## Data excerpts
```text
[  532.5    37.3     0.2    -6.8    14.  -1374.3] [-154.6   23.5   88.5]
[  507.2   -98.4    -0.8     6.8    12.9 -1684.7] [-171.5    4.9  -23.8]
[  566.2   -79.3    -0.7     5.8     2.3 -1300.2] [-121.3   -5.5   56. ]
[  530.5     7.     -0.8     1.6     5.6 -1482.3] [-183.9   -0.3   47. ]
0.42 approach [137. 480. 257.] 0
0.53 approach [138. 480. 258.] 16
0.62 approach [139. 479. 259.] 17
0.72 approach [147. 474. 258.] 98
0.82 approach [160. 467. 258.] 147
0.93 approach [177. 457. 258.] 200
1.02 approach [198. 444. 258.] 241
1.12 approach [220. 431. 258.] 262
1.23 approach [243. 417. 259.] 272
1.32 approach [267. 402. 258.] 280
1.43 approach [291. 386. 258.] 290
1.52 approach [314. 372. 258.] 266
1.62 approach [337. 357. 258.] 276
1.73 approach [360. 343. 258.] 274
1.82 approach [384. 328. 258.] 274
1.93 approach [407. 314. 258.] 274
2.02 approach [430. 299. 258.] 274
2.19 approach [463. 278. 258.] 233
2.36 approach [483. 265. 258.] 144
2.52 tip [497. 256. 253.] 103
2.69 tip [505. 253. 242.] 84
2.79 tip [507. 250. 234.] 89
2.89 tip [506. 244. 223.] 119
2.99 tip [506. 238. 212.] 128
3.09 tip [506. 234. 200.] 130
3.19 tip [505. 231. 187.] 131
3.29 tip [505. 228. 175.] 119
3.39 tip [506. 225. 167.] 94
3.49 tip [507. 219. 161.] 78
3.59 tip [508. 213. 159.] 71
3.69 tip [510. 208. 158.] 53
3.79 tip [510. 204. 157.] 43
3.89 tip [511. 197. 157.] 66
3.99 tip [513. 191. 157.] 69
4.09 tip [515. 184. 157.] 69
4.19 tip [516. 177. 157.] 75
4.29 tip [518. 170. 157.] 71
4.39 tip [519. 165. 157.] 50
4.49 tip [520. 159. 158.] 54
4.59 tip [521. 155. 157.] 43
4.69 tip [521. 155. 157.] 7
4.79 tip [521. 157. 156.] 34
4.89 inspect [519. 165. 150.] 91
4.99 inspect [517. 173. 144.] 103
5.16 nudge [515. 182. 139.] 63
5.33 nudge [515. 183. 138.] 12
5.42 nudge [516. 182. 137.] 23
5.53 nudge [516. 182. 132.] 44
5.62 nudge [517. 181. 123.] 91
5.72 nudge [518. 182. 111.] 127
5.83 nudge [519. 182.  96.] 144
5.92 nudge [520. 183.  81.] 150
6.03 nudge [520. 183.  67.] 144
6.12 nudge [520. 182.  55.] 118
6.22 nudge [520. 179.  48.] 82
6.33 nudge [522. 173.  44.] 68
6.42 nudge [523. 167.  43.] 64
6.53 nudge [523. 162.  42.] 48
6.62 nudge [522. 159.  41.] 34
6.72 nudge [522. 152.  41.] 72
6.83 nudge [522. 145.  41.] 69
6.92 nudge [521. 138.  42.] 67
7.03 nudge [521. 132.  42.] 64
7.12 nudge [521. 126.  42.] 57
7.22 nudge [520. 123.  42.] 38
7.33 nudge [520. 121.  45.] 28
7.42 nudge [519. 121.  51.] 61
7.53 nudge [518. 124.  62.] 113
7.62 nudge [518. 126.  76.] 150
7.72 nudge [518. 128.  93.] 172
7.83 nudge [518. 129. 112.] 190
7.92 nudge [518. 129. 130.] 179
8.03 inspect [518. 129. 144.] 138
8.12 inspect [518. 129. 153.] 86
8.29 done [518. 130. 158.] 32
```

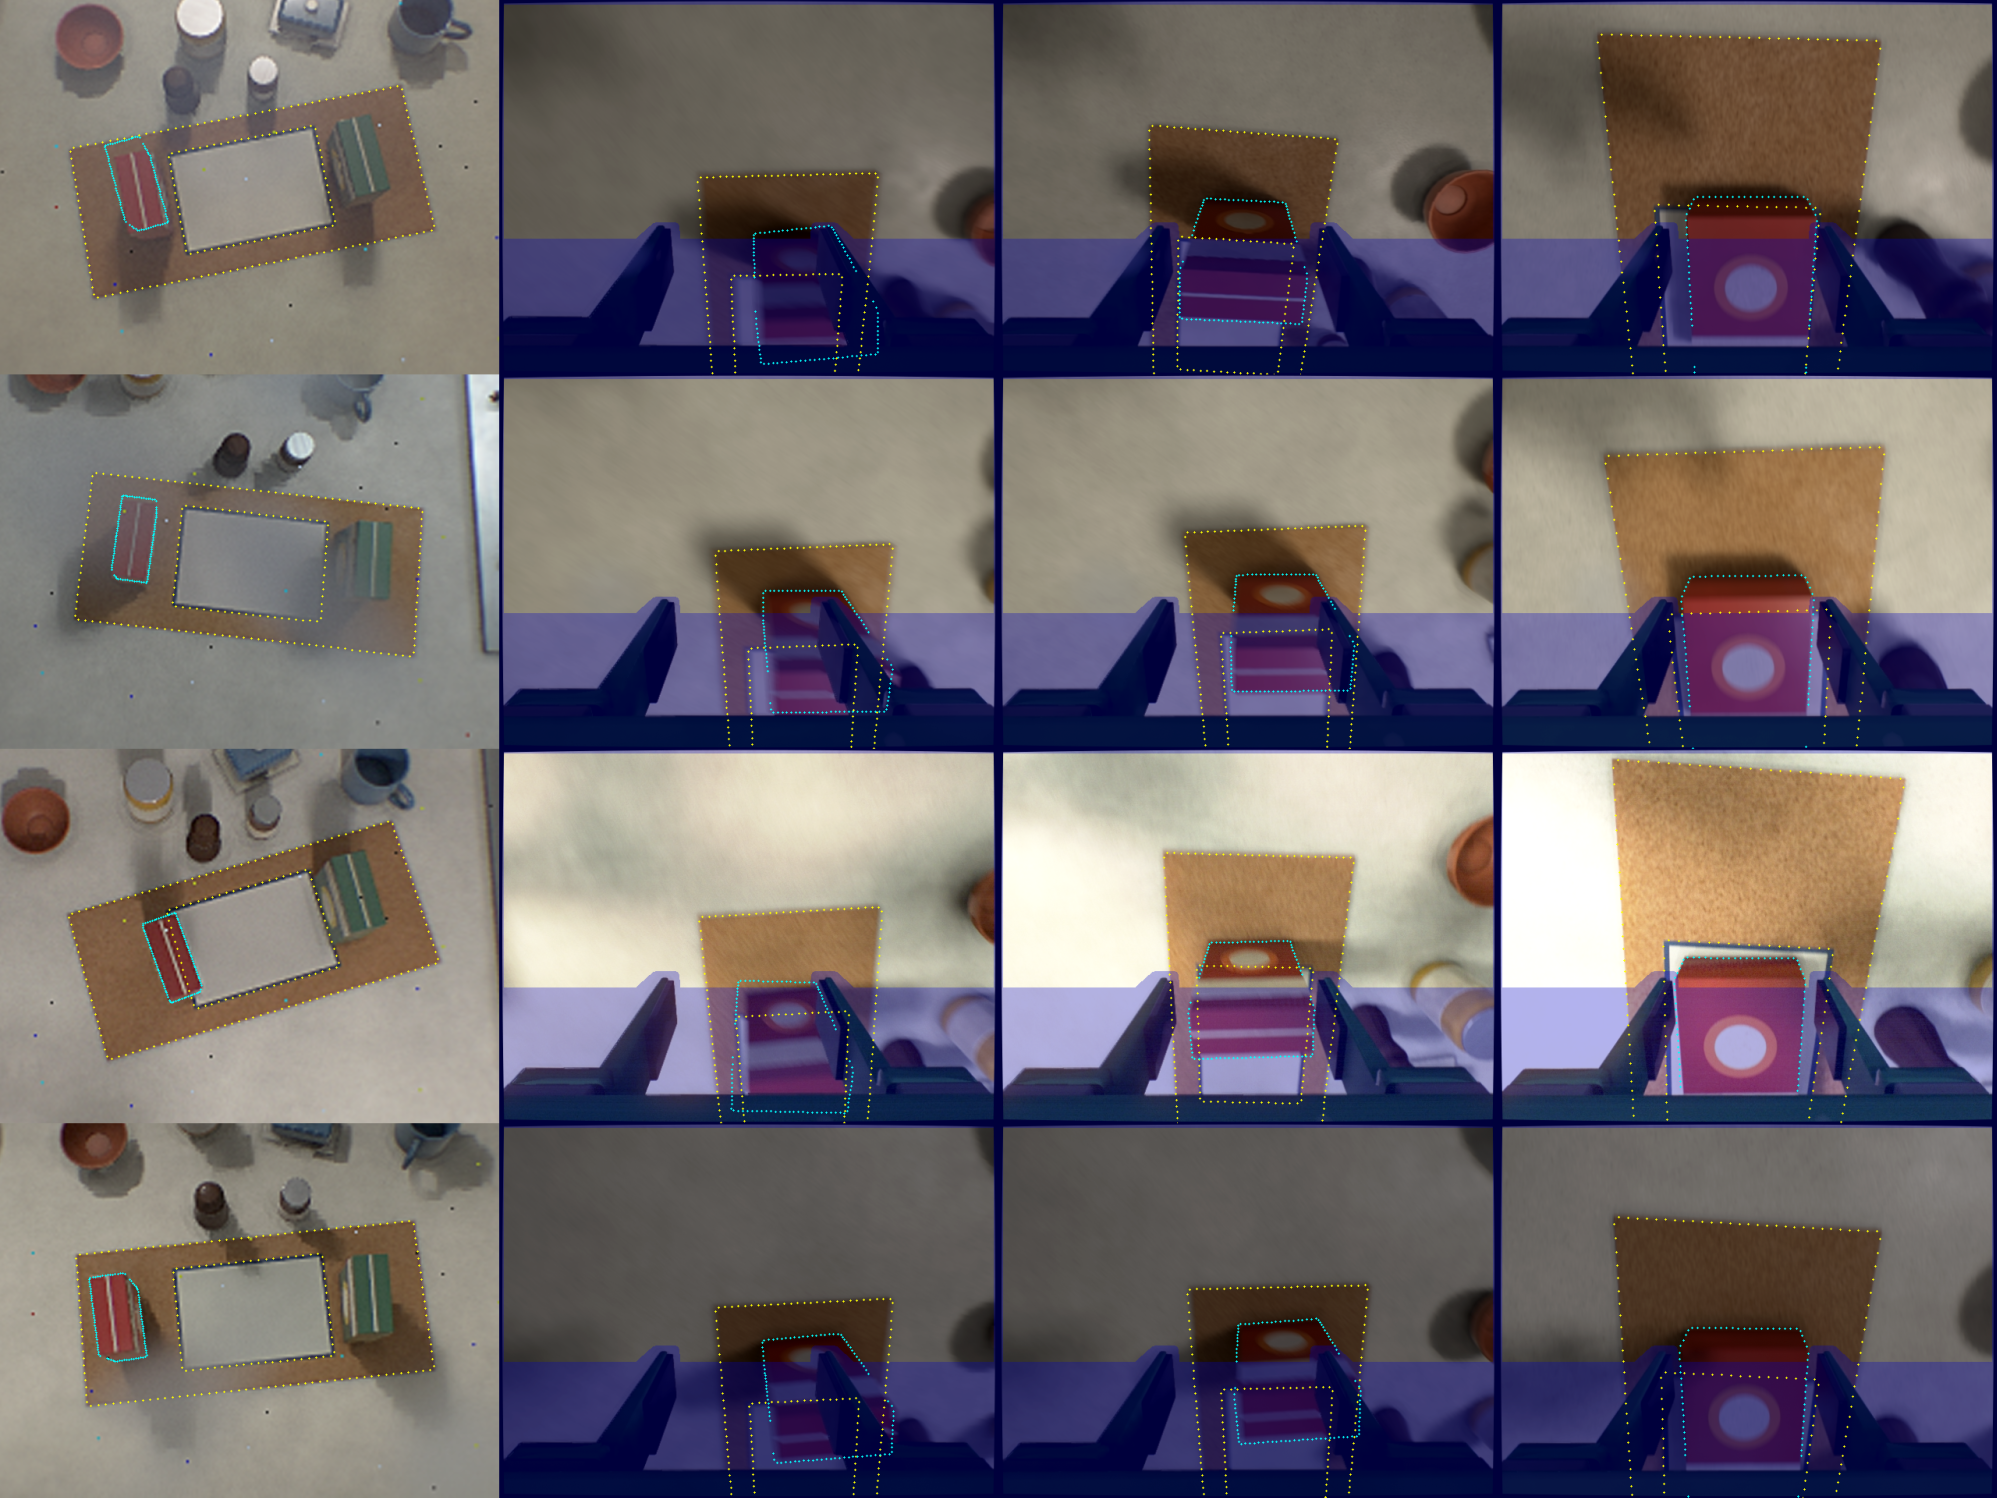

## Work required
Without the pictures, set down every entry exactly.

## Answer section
```text
[  532.5    37.3     0.2    -6.8    14.  -1374.3] [-154.6   23.5   88.5]
[  507.2   -98.4    -0.8     6.8    12.9 -1684.7] [-171.5    4.9  -23.8]
[  566.2   -79.3    -0.7     5.8     2.3 -1300.2] [-121.3   -5.5   56. ]
[  530.5     7.     -0.8     1.6     5.6 -1482.3] [-183.9   -0.3   47. ]
0.42 approach [137. 480. 257.] 0
0.53 approach [138. 480. 258.] 16
0.62 approach [139. 479. 259.] 17
0.72 approach [147. 474. 258.] 98
0.82 approach [160. 467. 258.] 147
0.93 approach [177. 457. 258.] 200
1.02 approach [198. 444. 258.] 241
1.12 approach [220. 431. 258.] 262
1.23 approach [243. 417. 259.] 272
1.32 approach [267. 402. 258.] 280
1.43 approach [291. 386. 258.] 290
1.52 approach [314. 372. 258.] 266
1.62 approach [337. 357. 258.] 276
1.73 approach [360. 343. 258.] 274
1.82 approach [384. 328. 258.] 274
1.93 approach [407. 314. 258.] 274
2.02 approach [430. 299. 258.] 274
2.19 approach [463. 278. 258.] 233
2.36 approach [483. 265. 258.] 144
2.52 tip [497. 256. 253.] 103
2.69 tip [505. 253. 242.] 84
2.79 tip [507. 250. 234.] 89
2.89 tip [506. 244. 223.] 119
2.99 tip [506. 238. 212.] 128
3.09 tip [506. 234. 200.] 130
3.19 tip [505. 231. 187.] 131
3.29 tip [505. 228. 175.] 119
3.39 tip [506. 225. 167.] 94
3.49 tip [507. 219. 161.] 78
3.59 tip [508. 213. 159.] 71
3.69 tip [510. 208. 158.] 53
3.79 tip [510. 204. 157.] 43
3.89 tip [511. 197. 157.] 66
3.99 tip [513. 191. 157.] 69
4.09 tip [515. 184. 157.] 69
4.19 tip [516. 177. 157.] 75
4.29 tip [518. 170. 157.] 71
4.39 tip [519. 165. 157.] 50
4.49 tip [520. 159. 158.] 54
4.59 tip [521. 155. 157.] 43
4.69 tip [521. 155. 157.] 7
4.79 tip [521. 157. 156.] 34
4.89 inspect [519. 165. 150.] 91
4.99 inspect [517. 173. 144.] 103
5.16 nudge [515. 182. 139.] 63
5.33 nudge [515. 183. 138.] 12
5.42 nudge [516. 182. 137.] 23
5.53 nudge [516. 182. 132.] 44
5.62 nudge [517. 181. 123.] 91
5.72 nudge [518. 182. 111.] 127
5.83 nudge [519. 182.  96.] 144
5.92 nudge [520. 183.  81.] 150
6.03 nudge [520. 183.  67.] 144
6.12 nudge [520. 182.  55.] 118
6.22 nudge [520. 179.  48.] 82
6.33 nudge [522. 173.  44.] 68
6.42 nudge [523. 167.  43.] 64
6.53 nudge [523. 162.  42.] 48
6.62 nudge [522. 159.  41.] 34
6.72 nudge [522. 152.  41.] 72
6.83 nudge [522. 145.  41.] 69
6.92 nudge [521. 138.  42.] 67
7.03 nudge [521. 132.  42.] 64
7.12 nudge [521. 126.  42.] 57
7.22 nudge [520. 123.  42.] 38
7.33 nudge [520. 121.  45.] 28
7.42 nudge [519. 121.  51.] 61
7.53 nudge [518. 124.  62.] 113
7.62 nudge [518. 126.  76.] 150
7.72 nudge [518. 128.  93.] 172
7.83 nudge [518. 129. 112.] 190
7.92 nudge [518. 129. 130.] 179
8.03 inspect [518. 129. 144.] 138
8.12 inspect [518. 129. 153.] 86
8.29 done [518. 130. 158.] 32
```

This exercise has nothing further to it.